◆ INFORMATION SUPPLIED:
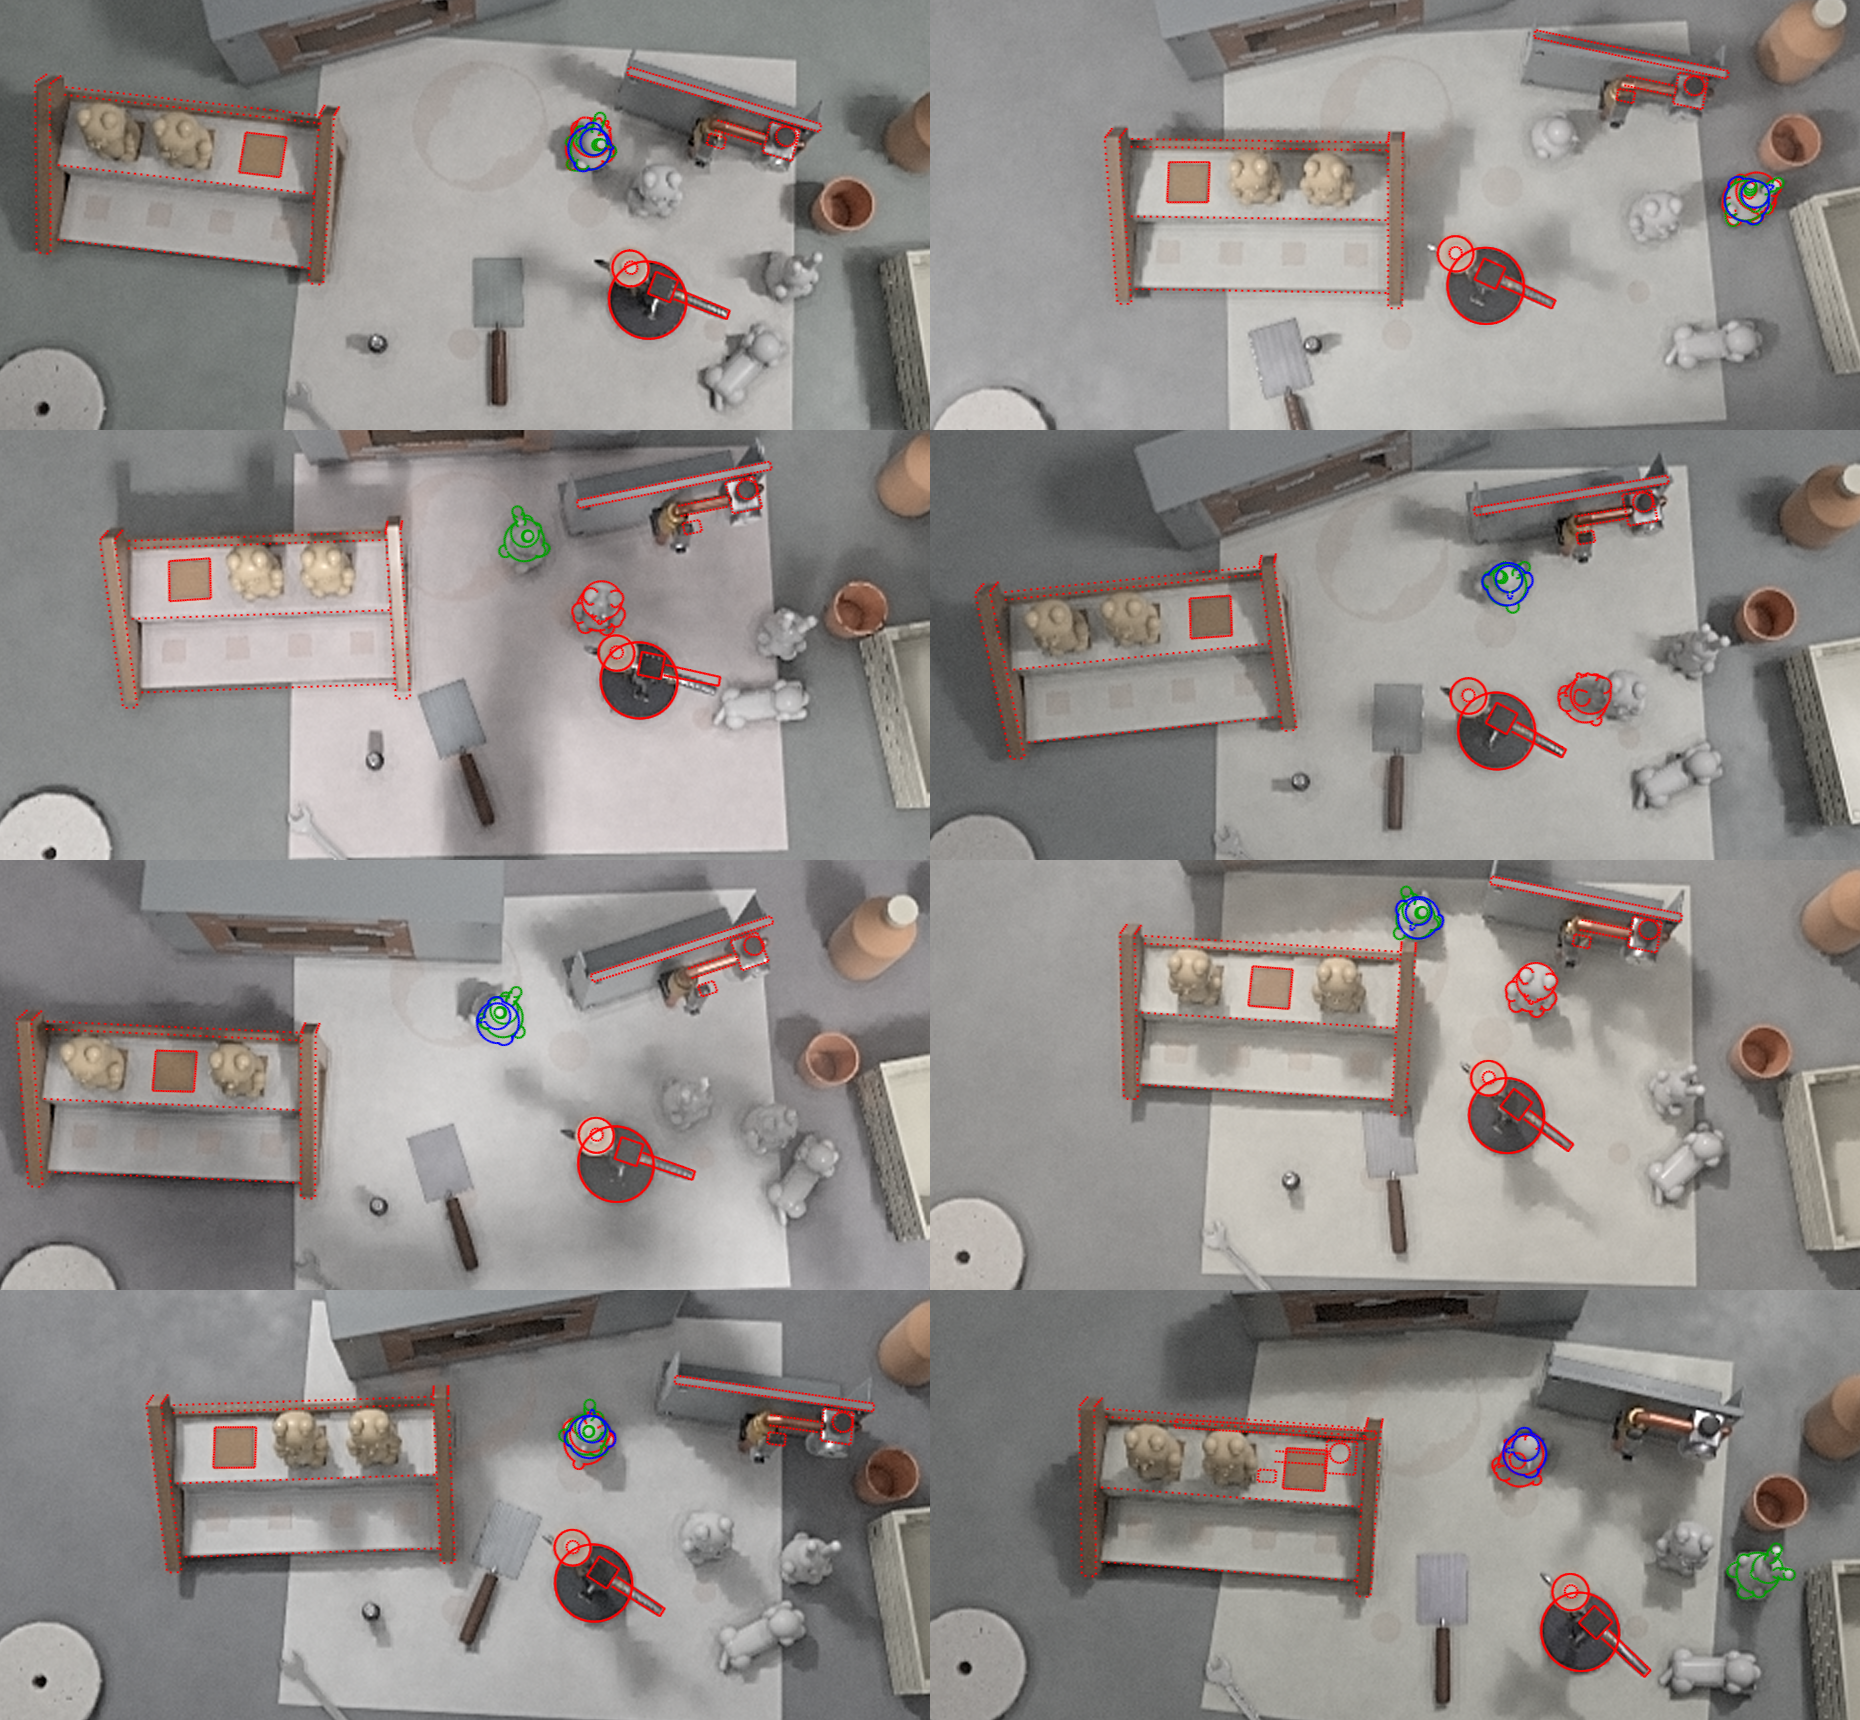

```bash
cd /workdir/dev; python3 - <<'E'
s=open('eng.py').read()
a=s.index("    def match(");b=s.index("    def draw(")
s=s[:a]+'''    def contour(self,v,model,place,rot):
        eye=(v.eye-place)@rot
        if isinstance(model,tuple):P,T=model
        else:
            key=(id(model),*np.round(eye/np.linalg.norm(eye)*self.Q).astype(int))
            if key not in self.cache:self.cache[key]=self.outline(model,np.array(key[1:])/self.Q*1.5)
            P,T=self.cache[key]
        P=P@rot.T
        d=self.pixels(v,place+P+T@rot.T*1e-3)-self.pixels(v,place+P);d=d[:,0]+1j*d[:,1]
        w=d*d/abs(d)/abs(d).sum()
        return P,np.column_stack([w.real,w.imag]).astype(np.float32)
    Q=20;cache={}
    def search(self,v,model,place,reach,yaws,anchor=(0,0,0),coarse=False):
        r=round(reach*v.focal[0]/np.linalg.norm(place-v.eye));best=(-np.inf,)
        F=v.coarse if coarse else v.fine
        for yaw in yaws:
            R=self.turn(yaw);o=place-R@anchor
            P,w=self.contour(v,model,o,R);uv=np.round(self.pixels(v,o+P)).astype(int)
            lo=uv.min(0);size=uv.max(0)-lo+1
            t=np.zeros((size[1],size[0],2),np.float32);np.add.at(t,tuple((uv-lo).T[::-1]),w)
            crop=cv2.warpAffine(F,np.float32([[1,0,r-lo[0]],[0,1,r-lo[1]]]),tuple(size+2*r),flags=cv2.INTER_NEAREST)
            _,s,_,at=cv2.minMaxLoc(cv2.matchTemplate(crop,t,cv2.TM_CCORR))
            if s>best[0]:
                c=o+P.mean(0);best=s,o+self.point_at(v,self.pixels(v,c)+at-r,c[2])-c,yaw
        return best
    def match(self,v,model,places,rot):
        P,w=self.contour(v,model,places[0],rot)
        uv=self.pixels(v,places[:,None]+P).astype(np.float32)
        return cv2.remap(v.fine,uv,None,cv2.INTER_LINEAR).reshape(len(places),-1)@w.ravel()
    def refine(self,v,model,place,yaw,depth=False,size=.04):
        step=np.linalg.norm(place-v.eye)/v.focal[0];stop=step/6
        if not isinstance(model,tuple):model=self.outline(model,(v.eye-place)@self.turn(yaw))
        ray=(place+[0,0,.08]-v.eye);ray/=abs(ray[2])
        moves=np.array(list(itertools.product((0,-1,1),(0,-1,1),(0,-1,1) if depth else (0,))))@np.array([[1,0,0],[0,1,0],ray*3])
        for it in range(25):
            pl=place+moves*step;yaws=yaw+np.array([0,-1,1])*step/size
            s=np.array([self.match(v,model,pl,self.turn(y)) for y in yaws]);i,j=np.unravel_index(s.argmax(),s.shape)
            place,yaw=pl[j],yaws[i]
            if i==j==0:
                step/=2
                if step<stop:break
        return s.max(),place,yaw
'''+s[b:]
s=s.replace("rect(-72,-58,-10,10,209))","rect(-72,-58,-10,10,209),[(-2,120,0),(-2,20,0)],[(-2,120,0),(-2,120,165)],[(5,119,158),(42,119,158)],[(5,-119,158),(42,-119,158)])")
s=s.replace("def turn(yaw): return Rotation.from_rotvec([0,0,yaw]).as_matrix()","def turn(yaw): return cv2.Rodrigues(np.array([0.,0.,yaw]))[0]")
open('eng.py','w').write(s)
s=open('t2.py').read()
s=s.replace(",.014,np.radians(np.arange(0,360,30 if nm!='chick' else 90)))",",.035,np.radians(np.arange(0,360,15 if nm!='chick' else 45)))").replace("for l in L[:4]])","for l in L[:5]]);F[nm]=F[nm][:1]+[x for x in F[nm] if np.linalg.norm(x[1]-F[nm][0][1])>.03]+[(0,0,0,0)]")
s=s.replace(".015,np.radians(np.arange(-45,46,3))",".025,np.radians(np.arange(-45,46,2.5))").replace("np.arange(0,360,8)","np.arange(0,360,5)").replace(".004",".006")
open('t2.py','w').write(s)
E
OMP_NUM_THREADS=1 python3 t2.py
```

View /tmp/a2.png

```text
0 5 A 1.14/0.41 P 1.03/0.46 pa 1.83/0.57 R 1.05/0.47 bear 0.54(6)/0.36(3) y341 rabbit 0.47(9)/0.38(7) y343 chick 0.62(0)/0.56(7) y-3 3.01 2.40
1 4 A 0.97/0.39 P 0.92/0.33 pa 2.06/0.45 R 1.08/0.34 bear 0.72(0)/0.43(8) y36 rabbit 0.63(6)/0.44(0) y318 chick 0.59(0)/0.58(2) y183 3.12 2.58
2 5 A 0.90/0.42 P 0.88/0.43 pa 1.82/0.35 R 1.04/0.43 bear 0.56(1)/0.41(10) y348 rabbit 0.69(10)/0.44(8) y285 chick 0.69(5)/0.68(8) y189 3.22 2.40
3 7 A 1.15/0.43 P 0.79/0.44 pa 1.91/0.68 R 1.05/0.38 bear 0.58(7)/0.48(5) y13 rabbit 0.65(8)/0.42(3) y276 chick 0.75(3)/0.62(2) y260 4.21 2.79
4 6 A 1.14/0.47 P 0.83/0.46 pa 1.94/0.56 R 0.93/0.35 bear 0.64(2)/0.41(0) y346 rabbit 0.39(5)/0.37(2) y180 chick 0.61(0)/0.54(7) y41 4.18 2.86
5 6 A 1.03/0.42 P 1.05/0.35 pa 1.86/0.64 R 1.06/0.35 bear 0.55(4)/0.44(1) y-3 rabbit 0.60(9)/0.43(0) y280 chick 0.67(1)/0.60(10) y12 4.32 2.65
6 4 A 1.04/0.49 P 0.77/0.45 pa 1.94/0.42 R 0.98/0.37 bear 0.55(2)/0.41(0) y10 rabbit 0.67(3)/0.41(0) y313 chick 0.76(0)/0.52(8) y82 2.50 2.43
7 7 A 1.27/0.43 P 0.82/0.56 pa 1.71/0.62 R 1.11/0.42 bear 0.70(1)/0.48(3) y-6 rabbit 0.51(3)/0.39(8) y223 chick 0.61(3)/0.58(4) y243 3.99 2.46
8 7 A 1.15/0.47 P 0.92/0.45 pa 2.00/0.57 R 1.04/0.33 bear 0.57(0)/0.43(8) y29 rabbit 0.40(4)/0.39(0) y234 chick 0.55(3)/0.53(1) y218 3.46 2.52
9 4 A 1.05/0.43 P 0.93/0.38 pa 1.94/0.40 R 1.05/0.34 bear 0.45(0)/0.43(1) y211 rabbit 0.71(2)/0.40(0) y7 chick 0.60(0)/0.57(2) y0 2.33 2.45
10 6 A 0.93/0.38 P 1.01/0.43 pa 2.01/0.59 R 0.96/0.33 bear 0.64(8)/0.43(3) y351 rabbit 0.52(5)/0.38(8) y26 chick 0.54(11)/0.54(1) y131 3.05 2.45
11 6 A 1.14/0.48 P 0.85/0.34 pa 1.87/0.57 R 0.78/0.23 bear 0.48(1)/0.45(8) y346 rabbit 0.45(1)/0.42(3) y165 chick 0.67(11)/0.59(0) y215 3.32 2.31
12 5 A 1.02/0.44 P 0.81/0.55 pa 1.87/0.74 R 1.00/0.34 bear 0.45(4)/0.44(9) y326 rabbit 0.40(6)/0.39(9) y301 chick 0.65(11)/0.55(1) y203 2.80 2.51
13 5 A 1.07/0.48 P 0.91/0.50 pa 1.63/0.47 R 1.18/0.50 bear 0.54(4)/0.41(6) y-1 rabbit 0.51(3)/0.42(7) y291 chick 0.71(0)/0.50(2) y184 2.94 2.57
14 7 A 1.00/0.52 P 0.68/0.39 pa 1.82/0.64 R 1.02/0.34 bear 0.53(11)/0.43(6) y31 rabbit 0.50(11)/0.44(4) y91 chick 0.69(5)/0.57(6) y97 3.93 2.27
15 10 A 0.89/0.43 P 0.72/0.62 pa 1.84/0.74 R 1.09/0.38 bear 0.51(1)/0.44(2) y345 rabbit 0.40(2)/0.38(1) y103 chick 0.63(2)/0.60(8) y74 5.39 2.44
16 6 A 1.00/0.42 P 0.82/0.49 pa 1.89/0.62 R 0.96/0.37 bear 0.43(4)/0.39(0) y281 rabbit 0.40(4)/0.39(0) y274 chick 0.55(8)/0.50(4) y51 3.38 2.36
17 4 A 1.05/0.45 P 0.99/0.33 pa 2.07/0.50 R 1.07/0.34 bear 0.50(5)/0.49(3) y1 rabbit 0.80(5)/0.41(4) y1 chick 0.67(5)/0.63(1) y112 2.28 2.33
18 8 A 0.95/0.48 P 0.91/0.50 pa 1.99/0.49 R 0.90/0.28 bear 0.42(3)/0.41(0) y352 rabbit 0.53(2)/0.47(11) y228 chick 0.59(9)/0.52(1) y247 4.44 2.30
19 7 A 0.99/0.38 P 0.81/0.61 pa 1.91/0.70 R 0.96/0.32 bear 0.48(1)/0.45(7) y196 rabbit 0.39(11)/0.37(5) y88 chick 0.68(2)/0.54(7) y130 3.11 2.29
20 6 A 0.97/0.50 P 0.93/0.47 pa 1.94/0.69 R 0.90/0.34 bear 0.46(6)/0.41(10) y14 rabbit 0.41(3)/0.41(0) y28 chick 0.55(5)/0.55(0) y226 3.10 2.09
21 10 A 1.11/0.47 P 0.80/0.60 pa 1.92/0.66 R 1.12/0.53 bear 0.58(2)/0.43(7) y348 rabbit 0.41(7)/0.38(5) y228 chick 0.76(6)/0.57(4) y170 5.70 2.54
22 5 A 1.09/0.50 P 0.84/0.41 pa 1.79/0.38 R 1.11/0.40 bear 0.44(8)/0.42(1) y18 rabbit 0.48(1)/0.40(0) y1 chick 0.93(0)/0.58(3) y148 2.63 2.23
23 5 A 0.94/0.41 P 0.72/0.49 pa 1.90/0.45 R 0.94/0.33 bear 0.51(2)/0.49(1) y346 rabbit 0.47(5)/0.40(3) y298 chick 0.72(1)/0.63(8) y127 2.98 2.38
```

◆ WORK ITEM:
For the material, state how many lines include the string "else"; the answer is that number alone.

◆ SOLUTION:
4